The Moment Captured
For Lowell Photographer Henry Marte, Storytelling Lies at the Heart of the Image
Lowell-based Henry Marte isn’t just a photographer. He’s also a videographer, a storyteller with a penchant for the cinematic, a teacher, and a marketing professional who keeps the public informed about the cultural scene surrounding Western Avenue Studios and Lofts.

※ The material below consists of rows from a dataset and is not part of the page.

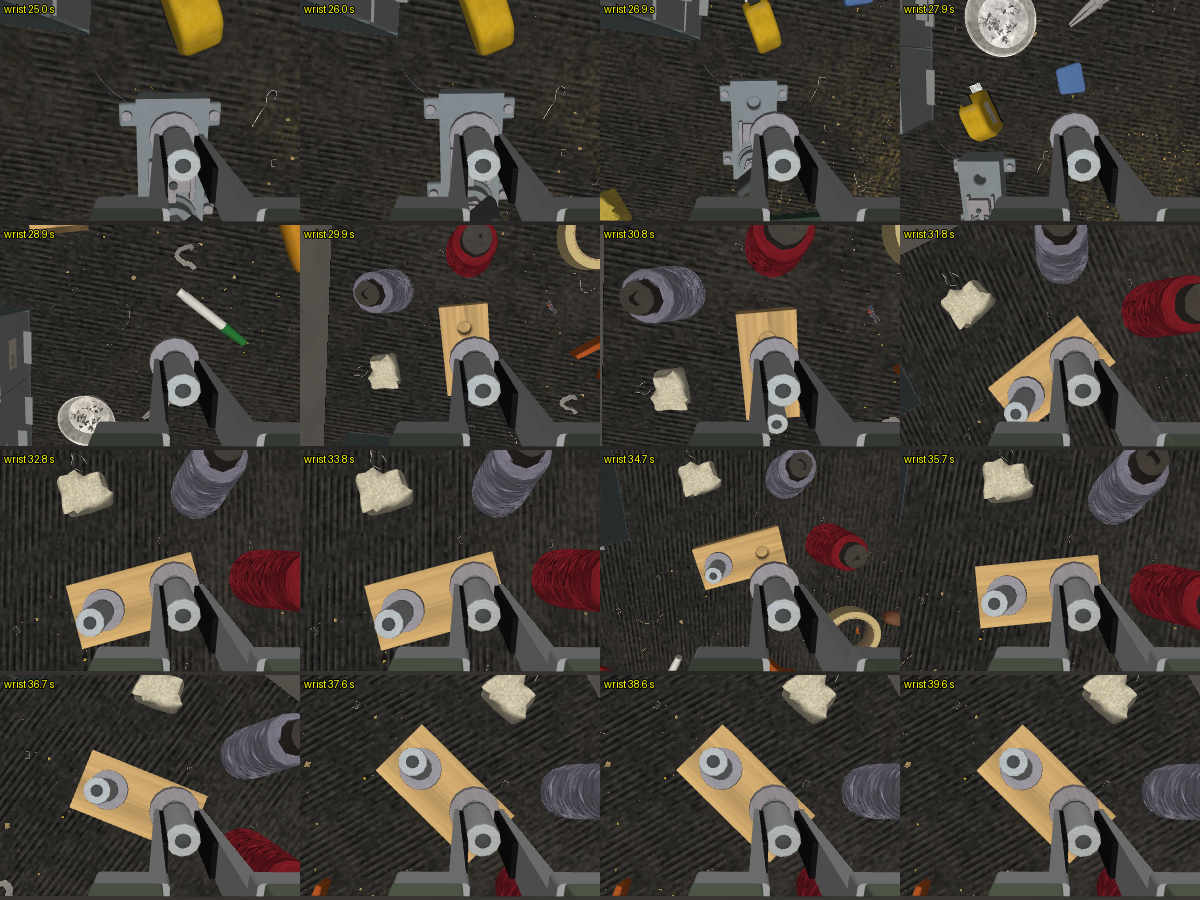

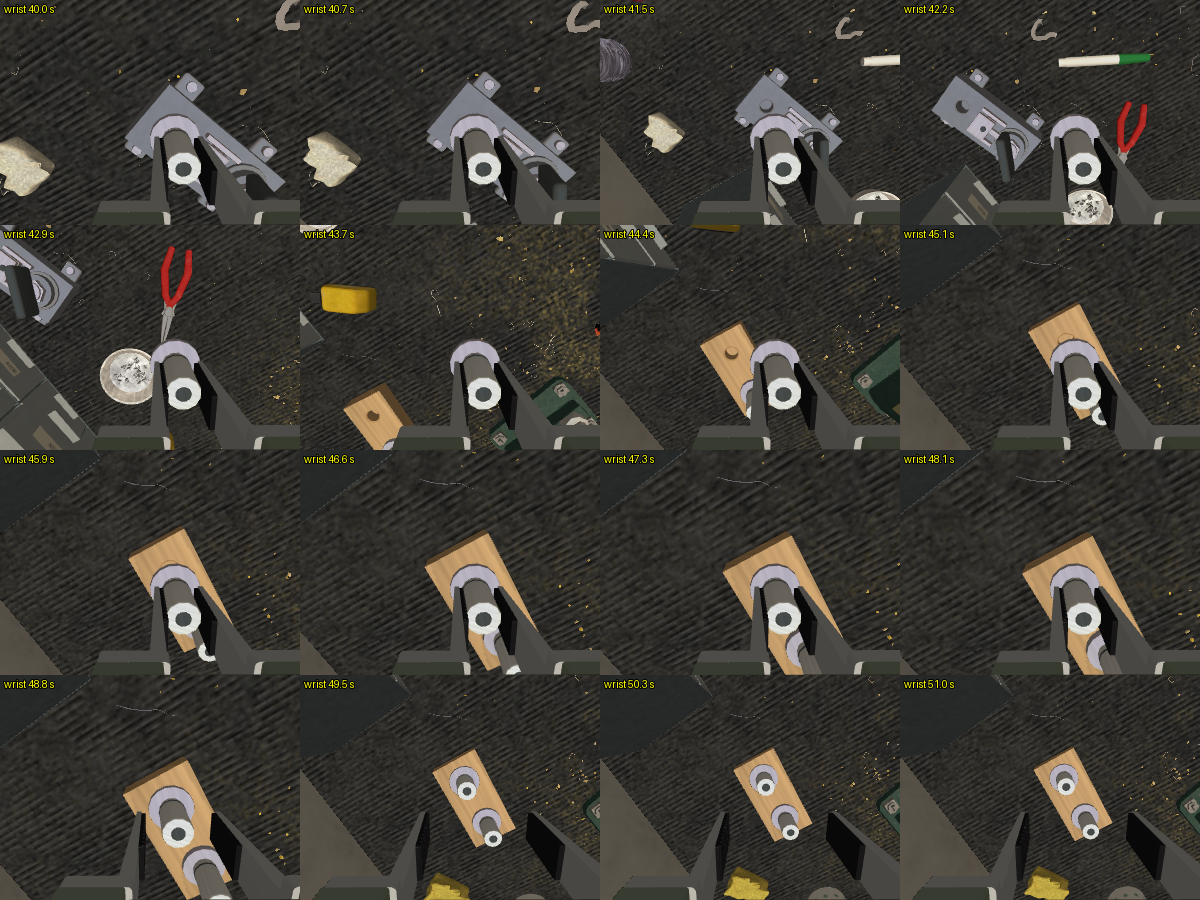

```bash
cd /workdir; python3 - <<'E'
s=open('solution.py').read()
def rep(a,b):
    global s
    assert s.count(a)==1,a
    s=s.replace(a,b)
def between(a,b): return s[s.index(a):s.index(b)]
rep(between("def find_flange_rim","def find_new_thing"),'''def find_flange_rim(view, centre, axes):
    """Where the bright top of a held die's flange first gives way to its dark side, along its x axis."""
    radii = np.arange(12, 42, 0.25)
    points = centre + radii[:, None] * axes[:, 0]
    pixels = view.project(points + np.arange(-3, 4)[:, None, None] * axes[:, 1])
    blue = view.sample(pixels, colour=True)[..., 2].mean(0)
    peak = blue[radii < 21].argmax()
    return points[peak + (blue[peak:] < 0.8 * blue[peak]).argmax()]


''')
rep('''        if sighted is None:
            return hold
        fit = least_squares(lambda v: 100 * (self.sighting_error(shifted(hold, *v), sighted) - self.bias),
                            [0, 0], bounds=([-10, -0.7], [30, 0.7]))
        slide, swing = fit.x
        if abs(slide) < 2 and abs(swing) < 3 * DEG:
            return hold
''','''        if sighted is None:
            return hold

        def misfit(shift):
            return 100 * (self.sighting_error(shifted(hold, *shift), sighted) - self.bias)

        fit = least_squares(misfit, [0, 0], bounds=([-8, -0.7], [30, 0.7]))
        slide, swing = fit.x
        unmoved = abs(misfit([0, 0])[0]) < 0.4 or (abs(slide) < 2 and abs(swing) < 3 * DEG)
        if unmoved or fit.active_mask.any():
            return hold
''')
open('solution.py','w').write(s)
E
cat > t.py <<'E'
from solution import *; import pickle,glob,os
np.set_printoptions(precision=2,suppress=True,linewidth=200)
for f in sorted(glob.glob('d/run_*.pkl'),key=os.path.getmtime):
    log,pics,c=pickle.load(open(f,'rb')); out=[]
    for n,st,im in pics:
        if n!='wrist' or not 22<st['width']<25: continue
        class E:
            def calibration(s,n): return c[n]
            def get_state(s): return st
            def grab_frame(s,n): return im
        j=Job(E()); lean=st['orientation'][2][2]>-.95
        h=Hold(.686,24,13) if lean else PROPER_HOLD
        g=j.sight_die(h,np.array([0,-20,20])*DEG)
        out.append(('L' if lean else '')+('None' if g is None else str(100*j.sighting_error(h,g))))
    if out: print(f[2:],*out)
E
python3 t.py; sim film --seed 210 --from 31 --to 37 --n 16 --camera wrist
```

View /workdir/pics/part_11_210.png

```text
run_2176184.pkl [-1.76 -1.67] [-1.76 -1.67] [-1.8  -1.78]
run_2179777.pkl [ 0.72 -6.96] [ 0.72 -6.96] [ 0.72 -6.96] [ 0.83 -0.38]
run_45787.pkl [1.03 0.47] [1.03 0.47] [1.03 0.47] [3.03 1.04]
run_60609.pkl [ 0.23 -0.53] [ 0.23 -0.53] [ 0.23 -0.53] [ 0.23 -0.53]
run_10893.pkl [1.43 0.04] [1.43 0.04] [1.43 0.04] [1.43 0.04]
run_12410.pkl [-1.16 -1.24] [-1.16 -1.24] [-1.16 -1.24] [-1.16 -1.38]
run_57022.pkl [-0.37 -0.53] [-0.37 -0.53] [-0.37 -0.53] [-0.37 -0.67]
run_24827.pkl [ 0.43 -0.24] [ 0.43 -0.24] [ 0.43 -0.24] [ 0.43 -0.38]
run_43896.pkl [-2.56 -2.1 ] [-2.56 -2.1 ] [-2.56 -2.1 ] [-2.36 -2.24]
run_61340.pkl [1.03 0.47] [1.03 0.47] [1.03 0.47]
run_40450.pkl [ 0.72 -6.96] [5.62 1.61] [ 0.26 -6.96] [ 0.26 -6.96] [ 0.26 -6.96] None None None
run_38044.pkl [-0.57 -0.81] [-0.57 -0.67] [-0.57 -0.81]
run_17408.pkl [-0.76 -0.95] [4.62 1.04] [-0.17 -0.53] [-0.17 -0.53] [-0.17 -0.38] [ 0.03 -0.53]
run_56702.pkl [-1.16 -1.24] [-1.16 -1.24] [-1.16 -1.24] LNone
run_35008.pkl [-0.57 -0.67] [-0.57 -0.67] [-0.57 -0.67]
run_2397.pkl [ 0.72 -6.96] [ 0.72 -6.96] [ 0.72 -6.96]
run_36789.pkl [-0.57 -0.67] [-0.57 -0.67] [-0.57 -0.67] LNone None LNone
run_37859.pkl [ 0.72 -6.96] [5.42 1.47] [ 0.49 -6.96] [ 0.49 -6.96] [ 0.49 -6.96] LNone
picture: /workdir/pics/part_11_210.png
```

Marte’s life could have taken a very different path. He put aside a teenage interest in the arts as impractical. “Being the product of immigrants, you’re told art isn’t a reliable source of income,” says Marte, who grew up in Inwood, a small neighborhood on the northern tip of Manhattan, the son of parents from the Dominican Republic.
After dropping out of college, he enlisted in the Army National Guard, then went into event production, working at venues like Yankee Stadium and Madison Square Garden. The job gave him the opportunity to travel around the country. Still, he couldn’t shake the art bug. After his dad gave him his first DSLR camera for his birthday in 2014 — an entry-level Canon Rebel T3 — his teenage interest in the visual arts resurfaced.
Event planning and Marte’s interest in photography came together when he got a full-time job for Spartan Race, the famed extreme obstacle course promotor. Marte moved to Lowell so he could be closer to his three siblings and his father, who owns a small business. From there, he would travel the country a few times a month, taking pictures of Spartan racers during their most intense moments: emerging from mud, jumping over fire, reaching with bleeding hands to scale walls, faces contorted with exertion. Shooting for Spartan Race gave Marte a down-and-dirty education in how a single image can tell a larger story.
While Marte still shoots adventure races and similar events, including the Providence Marathon, he took over marketing duties for Western Avenue Studios as his primary occupation in December 2019.
Marte now lives in a Western Avenue loft, and his neighbors include some of the most prominent figures in Lowell’s cultural scene. These artists come from a variety of backgrounds, ranging from those just out of art school to people who have been involved with their craft for decades.
As his interest in photography deepened, Marte began shooting more and more video. This was partly because his clients were also interested in videography services and because of his own childhood fascination with Hollywood movies.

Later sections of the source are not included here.